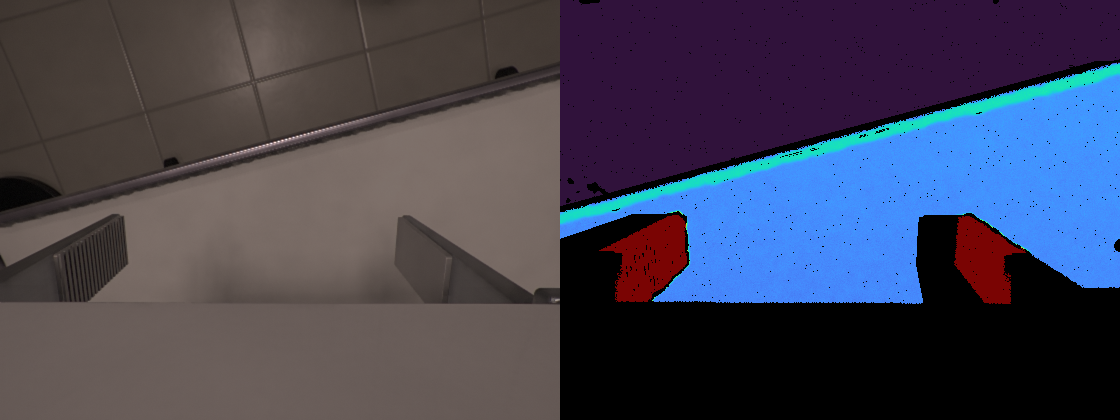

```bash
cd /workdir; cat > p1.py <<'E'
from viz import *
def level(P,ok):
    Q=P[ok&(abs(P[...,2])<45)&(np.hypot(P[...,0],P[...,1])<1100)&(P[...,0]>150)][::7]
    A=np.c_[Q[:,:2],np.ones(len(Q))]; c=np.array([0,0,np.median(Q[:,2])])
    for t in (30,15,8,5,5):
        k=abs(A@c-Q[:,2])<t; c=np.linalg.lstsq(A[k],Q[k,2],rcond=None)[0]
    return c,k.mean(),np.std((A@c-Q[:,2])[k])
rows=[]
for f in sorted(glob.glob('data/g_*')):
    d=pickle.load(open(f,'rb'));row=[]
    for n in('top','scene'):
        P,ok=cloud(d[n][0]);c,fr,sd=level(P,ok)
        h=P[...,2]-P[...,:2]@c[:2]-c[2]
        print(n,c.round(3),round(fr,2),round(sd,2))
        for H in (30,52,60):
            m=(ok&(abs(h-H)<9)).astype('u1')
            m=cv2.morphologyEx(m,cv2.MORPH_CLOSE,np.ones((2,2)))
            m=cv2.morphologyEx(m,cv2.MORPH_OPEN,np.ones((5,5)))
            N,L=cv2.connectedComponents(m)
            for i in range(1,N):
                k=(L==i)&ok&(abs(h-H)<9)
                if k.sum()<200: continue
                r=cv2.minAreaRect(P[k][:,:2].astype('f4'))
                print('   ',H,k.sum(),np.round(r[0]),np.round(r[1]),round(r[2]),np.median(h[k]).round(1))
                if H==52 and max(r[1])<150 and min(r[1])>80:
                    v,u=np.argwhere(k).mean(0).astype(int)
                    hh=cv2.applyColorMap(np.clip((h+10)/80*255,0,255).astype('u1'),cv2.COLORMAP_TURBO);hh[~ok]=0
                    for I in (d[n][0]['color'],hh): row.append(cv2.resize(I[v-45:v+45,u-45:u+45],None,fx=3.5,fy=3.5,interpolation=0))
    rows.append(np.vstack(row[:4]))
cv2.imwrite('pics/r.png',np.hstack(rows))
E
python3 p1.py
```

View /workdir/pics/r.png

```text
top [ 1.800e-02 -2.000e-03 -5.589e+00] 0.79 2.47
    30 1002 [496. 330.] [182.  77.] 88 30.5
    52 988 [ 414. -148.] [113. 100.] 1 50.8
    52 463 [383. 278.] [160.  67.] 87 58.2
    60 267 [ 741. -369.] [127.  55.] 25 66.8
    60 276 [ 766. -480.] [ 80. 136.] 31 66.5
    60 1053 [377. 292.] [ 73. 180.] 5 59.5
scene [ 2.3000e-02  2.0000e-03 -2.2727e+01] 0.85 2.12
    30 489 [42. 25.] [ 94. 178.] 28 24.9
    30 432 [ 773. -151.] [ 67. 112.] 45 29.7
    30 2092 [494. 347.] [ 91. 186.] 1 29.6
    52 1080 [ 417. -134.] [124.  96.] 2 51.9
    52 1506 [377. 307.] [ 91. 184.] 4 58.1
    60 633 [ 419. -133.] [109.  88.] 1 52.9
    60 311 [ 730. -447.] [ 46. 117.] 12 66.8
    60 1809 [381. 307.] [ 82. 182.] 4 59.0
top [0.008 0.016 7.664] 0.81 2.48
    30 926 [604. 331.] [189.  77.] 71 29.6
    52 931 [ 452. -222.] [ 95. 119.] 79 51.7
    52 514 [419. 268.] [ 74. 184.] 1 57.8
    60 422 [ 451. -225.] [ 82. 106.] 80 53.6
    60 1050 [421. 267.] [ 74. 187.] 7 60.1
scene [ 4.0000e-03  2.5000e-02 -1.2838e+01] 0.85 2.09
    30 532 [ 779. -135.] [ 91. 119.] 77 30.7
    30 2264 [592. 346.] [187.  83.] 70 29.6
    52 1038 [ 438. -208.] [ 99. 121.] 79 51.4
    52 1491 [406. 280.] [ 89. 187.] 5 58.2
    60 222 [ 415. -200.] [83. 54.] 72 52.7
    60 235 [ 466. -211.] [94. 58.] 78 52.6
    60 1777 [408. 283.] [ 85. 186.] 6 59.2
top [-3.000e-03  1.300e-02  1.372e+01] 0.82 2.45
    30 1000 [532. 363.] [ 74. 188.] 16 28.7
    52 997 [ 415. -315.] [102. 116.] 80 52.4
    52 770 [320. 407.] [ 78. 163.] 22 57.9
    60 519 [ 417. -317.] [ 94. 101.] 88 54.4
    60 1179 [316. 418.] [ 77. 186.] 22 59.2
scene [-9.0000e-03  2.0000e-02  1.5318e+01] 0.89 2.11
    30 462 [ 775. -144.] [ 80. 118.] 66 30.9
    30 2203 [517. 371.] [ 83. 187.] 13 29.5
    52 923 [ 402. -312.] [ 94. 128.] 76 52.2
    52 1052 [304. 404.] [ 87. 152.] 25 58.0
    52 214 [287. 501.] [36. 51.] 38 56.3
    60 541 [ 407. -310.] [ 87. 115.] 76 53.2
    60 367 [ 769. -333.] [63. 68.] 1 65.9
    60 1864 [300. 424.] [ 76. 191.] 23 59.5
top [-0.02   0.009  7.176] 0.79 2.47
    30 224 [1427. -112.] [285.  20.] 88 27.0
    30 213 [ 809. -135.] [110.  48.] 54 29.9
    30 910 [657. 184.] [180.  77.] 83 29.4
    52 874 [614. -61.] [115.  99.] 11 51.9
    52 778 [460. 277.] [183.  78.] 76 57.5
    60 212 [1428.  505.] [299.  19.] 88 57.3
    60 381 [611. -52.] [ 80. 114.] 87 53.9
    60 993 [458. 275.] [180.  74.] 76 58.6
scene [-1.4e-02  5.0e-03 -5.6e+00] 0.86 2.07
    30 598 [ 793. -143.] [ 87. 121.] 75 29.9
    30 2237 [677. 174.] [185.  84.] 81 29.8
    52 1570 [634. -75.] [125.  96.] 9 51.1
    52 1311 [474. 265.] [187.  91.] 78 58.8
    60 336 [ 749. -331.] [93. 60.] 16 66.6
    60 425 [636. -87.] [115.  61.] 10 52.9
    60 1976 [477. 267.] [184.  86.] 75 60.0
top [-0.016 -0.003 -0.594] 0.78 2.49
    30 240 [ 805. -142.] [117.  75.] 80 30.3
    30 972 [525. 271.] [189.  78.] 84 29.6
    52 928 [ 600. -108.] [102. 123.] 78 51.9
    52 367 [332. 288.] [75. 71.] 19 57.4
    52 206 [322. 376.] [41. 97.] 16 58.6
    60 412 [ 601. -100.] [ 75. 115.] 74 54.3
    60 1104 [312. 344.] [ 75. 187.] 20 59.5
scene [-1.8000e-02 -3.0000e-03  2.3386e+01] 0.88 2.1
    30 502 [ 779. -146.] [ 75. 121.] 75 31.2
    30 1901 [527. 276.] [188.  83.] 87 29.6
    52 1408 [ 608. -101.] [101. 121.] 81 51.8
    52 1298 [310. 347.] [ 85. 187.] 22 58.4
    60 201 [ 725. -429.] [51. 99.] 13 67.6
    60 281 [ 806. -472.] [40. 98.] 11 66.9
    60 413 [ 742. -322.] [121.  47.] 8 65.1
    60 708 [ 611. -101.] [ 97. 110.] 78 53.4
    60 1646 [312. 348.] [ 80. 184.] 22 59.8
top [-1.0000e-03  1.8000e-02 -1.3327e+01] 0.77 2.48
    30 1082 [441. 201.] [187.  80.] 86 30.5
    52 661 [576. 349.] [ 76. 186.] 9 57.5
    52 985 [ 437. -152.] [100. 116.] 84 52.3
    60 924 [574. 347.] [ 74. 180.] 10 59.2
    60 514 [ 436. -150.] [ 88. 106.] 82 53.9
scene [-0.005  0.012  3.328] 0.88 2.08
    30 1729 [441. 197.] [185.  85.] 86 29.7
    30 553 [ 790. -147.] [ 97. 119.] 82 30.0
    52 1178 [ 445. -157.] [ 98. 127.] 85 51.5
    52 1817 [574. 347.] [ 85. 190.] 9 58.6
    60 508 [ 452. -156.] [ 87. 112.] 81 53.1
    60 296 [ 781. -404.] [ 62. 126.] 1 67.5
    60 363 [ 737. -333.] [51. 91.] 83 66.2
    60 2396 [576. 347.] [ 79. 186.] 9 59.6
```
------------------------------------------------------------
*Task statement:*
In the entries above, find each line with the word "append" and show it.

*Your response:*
                    for I in (d[n][0]['color'],hh): row.append(cv2.resize(I[v-45:v+45,u-45:u+45],None,fx=3.5,fy=3.5,interpolation=0))
    rows.append(np.vstack(row[:4]))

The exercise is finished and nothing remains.